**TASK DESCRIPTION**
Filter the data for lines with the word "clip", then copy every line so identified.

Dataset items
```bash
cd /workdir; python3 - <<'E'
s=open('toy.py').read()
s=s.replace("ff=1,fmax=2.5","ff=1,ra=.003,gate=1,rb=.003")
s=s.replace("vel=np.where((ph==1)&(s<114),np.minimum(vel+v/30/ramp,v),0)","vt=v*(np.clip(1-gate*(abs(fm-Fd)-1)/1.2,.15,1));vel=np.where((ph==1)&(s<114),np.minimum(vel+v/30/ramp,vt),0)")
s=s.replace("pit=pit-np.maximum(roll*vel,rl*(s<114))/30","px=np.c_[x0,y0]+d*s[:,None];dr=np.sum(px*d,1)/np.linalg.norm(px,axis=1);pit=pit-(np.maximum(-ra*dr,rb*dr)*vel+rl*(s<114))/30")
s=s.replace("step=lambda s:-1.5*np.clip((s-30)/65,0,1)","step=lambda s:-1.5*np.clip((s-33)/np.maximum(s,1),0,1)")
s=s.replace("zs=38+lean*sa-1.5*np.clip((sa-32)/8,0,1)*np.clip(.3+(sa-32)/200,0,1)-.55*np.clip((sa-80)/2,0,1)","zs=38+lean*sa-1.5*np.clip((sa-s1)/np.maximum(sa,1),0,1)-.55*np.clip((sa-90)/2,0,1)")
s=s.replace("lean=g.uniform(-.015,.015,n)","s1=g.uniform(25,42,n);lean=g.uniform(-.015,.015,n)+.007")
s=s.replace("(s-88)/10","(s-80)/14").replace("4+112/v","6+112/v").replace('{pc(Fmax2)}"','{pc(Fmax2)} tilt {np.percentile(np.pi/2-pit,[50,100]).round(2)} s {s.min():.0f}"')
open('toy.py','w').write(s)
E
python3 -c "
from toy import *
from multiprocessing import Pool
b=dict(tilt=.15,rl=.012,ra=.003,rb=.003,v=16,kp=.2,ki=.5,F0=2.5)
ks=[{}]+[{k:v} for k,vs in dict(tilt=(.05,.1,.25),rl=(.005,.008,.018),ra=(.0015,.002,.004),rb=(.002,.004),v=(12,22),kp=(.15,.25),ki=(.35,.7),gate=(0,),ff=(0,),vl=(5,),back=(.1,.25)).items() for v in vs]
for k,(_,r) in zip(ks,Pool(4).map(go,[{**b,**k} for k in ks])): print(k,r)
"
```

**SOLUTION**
s=s.replace("vel=np.where((ph==1)&(s<114),np.minimum(vel+v/30/ramp,v),0)","vt=v*(np.clip(1-gate*(abs(fm-Fd)-1)/1.2,.15,1));vel=np.where((ph==1)&(s<114),np.minimum(vel+v/30/ramp,vt),0)")
s=s.replace("step=lambda s:-1.5*np.clip((s-30)/65,0,1)","step=lambda s:-1.5*np.clip((s-33)/np.maximum(s,1),0,1)")
s=s.replace("zs=38+lean*sa-1.5*np.clip((sa-32)/8,0,1)*np.clip(.3+(sa-32)/200,0,1)-.55*np.clip((sa-80)/2,0,1)","zs=38+lean*sa-1.5*np.clip((sa-s1)/np.maximum(sa,1),0,1)-.55*np.clip((sa-90)/2,0,1)")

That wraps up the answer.